Several halogenated alkanes used as industrial solvents, soil fumigants, flame retardants, and lead scavengers are highly nephrotoxic chemicals in humans. In experimental animals, the halogenated compound 2-bromoethylamine (BEA), that induces acute renal failure associated with renal papillary necrosis and cortex damage, has been used as a model agent to study the molecular mechanism underlying kidney injury.

BEA exhibits high chemical reactivity and in an aqueous solution, the bromide ion rapidly dissociates, because the alkyl moiety is able to form the stressed, three-membered aziridine ring of ethyleneimine, a potent alkylating agent with papillotoxic properties. It was suggested that papillotoxic doses of BEA could produce sufficient amounts of ethyleneimine in vivo to induce papillary necrosis, thereby ascribing the renal toxicity of BEA to its alkylating potential. Alternatively, the oxidative stress mechanism of cell injury also seems to be involved in the toxic actions of BEA on the kidney. The morphological changes induced by BEA occurred concomitantly with GSH depletion and an increase in the proliferative activity of the kidney Both these effects are abolished by N-acetyl-L-cysteine pretreatment. Reactive oxygen species (ROS) have been proposed to cause oxidative damage to biomolecules and to be involved in the development of several human and experimental renal disorders, whereas both resident renal cells and circulating cells could represent potential sources of ROS. Damage by ROS is determined not only by the rate of oxyradical generation, but also by the antioxidant status of the cells, which might explain the differential susceptibility of different organs, or that of various cell types within a given organ, to oxidative injury.

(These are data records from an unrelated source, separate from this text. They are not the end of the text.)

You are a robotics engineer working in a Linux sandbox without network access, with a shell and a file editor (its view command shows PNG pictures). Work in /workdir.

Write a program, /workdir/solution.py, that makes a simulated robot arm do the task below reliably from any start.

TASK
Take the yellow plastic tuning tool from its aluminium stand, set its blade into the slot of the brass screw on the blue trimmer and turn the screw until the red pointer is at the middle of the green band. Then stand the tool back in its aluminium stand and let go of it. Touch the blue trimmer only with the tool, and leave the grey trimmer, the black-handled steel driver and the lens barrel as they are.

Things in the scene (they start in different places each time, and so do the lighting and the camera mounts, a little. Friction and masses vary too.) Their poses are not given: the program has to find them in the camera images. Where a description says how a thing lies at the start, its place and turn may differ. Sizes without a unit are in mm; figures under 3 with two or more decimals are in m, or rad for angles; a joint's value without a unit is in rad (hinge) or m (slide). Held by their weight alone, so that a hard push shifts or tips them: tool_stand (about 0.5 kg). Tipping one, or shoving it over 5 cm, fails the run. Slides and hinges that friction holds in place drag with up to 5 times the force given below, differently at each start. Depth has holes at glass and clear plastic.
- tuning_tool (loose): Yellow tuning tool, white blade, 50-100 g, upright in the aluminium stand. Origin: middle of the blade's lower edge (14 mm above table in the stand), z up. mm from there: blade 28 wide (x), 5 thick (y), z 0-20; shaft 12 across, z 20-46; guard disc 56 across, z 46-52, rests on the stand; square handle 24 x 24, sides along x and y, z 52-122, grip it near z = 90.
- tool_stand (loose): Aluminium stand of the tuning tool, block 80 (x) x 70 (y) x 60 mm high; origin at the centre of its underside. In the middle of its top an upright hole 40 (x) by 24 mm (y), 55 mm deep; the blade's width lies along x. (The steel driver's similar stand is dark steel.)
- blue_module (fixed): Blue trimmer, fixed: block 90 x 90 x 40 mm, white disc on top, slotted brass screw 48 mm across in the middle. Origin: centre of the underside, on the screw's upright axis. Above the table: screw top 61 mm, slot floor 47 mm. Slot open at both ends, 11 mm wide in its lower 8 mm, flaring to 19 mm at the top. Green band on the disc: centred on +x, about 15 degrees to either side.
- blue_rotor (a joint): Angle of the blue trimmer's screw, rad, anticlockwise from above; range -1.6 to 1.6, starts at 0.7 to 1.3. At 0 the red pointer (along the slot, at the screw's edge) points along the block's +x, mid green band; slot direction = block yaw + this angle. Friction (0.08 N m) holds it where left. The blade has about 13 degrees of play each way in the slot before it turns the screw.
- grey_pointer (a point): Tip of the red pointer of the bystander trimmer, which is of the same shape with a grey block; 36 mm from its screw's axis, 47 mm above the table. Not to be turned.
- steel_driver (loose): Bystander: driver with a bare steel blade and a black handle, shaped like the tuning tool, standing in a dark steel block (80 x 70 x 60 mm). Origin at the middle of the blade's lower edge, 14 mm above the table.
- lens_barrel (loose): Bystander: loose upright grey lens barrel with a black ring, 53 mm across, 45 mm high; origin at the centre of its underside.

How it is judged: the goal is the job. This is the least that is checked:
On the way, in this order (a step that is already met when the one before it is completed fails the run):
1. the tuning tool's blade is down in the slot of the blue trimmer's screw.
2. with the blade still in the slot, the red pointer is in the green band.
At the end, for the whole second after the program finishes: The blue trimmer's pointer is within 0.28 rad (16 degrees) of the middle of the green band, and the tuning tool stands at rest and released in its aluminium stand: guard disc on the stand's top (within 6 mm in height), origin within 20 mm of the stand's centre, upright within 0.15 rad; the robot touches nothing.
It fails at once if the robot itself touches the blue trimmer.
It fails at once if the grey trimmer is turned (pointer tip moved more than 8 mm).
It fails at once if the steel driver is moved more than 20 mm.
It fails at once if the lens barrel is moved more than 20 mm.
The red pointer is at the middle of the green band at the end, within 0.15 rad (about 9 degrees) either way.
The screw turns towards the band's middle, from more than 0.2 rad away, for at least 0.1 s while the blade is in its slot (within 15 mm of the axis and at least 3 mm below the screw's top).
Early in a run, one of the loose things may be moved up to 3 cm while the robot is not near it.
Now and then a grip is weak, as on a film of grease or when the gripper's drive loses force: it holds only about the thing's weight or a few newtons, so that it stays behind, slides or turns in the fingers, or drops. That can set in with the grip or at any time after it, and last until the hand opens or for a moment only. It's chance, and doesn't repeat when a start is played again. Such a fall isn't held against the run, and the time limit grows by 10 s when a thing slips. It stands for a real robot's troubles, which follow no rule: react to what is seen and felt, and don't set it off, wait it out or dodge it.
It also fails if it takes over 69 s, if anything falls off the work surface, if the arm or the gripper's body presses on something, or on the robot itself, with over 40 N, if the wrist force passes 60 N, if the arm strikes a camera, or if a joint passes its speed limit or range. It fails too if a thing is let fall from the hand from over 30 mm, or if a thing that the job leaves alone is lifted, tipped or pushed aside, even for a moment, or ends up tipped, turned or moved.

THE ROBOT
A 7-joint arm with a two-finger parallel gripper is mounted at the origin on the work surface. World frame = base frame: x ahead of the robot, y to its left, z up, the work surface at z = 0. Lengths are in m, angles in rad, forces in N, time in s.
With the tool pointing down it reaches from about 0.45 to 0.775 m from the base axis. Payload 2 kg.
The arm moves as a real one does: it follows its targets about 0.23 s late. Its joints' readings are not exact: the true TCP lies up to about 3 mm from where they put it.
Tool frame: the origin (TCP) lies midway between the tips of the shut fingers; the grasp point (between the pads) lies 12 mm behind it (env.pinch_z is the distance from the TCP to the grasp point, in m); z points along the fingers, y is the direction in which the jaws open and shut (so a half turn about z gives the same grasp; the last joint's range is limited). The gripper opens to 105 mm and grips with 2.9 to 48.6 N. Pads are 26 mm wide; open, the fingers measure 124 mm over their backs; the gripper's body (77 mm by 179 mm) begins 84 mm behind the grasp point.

In view of these considerations, the present work was undertaken to assess the role of oxidative stress in the renal toxicity induced by BEA. For this purpose, the activity of antioxidant enzyme superoxide dismutase (SOD), catalase, and glutathione peroxidase (GSH-Px), as well as the cellular content of non-protein sulfhydryls (NPSH) were measured following BEA administration to rats in relation to the lipid peroxidative potential of renal tissue. Measurements were done, and these indicators were assessed, both in renal cortex and papilla segments which exhibit differential distribution of NPSH levels and in the activity of the enzymes related to glutathione metabolism.

Results

BEA administration on renal SOD activity. As can be observed, no significant differences in SOD activity were found between renal cortex and papilla from control rats. BEA induced a marked decrease in papillary SOD activity at 15 h and at 24 h after treatment (p <0.001), whereas that of the renal cortex SOD activity was significantly increased at 15 h (p <0.001) and comparable to control values at 24 h. Renal catalase activity in control animals was significantly higher in cortex than papilla. The activity of cortical catalase was not modified 1.5 h after BEA treatment, being significantly lower than basal values at 15 and 24 h. In papillary tissue, an early decrease in catalase activity was observed 1.5 h after BEA administration, with a higher diminution being elicited at 24 h. Maximal decreasing effects in catalase activity in cortex and papilla at 24 h after BEA treatment were 30% and 70%, respectively. Basal activity of GSH-Px was significantly higher (p <0.001) in cortex than in papilla. GSH-Px was diminished by 44% and 77% in cortex and papilla, respectively (p <0.001), 15 h after BEA administration, an effect that persisted in the renal papilla at 24 h, whereas that in the cortex was recovered to control values.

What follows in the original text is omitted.